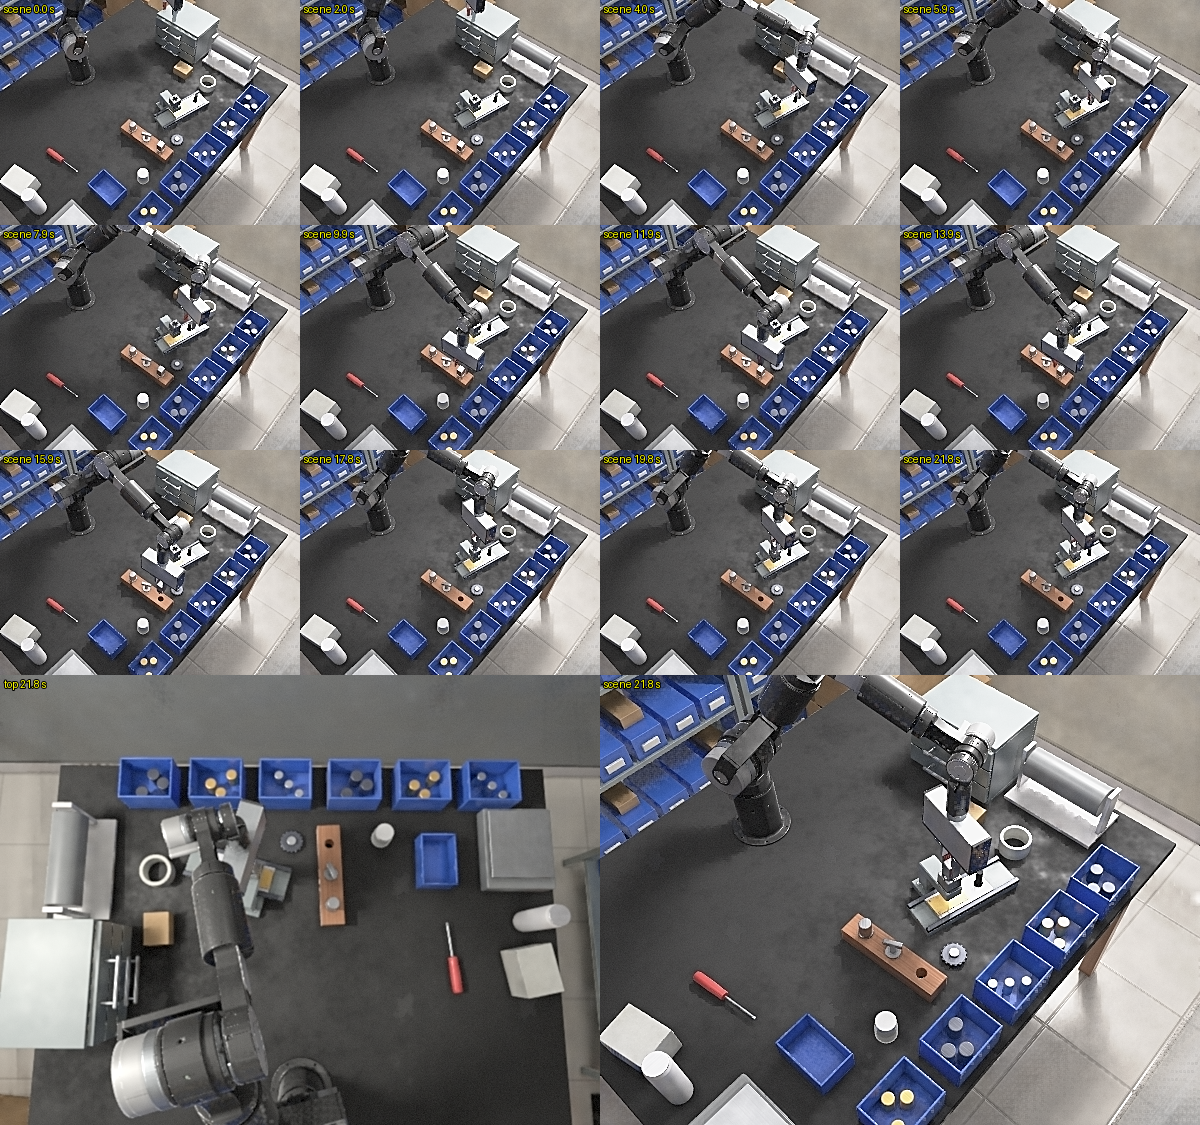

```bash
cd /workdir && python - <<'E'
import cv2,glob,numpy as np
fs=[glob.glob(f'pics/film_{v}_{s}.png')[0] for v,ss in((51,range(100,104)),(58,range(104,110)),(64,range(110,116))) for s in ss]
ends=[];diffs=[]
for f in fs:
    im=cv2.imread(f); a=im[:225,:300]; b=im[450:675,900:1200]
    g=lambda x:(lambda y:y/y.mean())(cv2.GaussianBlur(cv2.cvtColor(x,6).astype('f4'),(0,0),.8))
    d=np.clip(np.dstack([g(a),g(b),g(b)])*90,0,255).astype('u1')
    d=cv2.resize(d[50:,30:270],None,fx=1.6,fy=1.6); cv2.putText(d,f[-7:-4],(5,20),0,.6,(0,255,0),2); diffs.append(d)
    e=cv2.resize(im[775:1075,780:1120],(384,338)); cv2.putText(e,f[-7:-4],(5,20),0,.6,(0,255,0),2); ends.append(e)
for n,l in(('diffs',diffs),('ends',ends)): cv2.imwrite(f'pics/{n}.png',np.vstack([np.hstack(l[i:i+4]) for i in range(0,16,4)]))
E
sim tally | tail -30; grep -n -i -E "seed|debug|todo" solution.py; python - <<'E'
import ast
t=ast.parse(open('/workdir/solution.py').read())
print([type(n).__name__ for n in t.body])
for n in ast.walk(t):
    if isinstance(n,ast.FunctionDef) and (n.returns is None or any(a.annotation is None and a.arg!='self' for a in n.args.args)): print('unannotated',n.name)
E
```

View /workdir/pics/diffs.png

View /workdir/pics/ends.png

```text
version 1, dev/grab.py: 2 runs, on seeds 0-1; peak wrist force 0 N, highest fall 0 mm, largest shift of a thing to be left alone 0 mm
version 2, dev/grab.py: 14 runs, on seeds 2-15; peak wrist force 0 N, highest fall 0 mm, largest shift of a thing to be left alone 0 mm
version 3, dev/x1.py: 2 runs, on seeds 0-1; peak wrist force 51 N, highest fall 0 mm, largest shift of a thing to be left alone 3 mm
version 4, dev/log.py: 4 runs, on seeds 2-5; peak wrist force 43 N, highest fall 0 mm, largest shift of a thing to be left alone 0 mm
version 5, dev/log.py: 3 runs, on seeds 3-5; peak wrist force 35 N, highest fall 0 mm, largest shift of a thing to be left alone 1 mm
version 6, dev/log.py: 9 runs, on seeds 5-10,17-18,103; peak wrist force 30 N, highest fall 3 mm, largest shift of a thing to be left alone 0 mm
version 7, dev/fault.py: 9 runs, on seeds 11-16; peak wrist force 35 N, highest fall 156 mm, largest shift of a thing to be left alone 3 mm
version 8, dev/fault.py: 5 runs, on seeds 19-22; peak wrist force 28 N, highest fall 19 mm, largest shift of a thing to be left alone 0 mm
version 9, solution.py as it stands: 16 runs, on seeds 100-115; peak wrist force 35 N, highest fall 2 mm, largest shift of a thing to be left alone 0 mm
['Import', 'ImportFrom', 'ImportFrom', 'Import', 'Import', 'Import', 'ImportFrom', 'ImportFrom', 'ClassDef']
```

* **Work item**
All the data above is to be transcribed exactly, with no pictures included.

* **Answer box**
```bash
cd /workdir && python - <<'E'
import cv2,glob,numpy as np
fs=[glob.glob(f'pics/film_{v}_{s}.png')[0] for v,ss in((51,range(100,104)),(58,range(104,110)),(64,range(110,116))) for s in ss]
ends=[];diffs=[]
for f in fs:
    im=cv2.imread(f); a=im[:225,:300]; b=im[450:675,900:1200]
    g=lambda x:(lambda y:y/y.mean())(cv2.GaussianBlur(cv2.cvtColor(x,6).astype('f4'),(0,0),.8))
    d=np.clip(np.dstack([g(a),g(b),g(b)])*90,0,255).astype('u1')
    d=cv2.resize(d[50:,30:270],None,fx=1.6,fy=1.6); cv2.putText(d,f[-7:-4],(5,20),0,.6,(0,255,0),2); diffs.append(d)
    e=cv2.resize(im[775:1075,780:1120],(384,338)); cv2.putText(e,f[-7:-4],(5,20),0,.6,(0,255,0),2); ends.append(e)
for n,l in(('diffs',diffs),('ends',ends)): cv2.imwrite(f'pics/{n}.png',np.vstack([np.hstack(l[i:i+4]) for i in range(0,16,4)]))
E
sim tally | tail -30; grep -n -i -E "seed|debug|todo" solution.py; python - <<'E'
import ast
t=ast.parse(open('/workdir/solution.py').read())
print([type(n).__name__ for n in t.body])
for n in ast.walk(t):
    if isinstance(n,ast.FunctionDef) and (n.returns is None or any(a.annotation is None and a.arg!='self' for a in n.args.args)): print('unannotated',n.name)
E
```

View /workdir/pics/diffs.png

View /workdir/pics/ends.png

```text
version 1, dev/grab.py: 2 runs, on seeds 0-1; peak wrist force 0 N, highest fall 0 mm, largest shift of a thing to be left alone 0 mm
version 2, dev/grab.py: 14 runs, on seeds 2-15; peak wrist force 0 N, highest fall 0 mm, largest shift of a thing to be left alone 0 mm
version 3, dev/x1.py: 2 runs, on seeds 0-1; peak wrist force 51 N, highest fall 0 mm, largest shift of a thing to be left alone 3 mm
version 4, dev/log.py: 4 runs, on seeds 2-5; peak wrist force 43 N, highest fall 0 mm, largest shift of a thing to be left alone 0 mm
version 5, dev/log.py: 3 runs, on seeds 3-5; peak wrist force 35 N, highest fall 0 mm, largest shift of a thing to be left alone 1 mm
version 6, dev/log.py: 9 runs, on seeds 5-10,17-18,103; peak wrist force 30 N, highest fall 3 mm, largest shift of a thing to be left alone 0 mm
version 7, dev/fault.py: 9 runs, on seeds 11-16; peak wrist force 35 N, highest fall 156 mm, largest shift of a thing to be left alone 3 mm
version 8, dev/fault.py: 5 runs, on seeds 19-22; peak wrist force 28 N, highest fall 19 mm, largest shift of a thing to be left alone 0 mm
version 9, solution.py as it stands: 16 runs, on seeds 100-115; peak wrist force 35 N, highest fall 2 mm, largest shift of a thing to be left alone 0 mm
['Import', 'ImportFrom', 'ImportFrom', 'Import', 'Import', 'Import', 'ImportFrom', 'ImportFrom', 'ClassDef']
```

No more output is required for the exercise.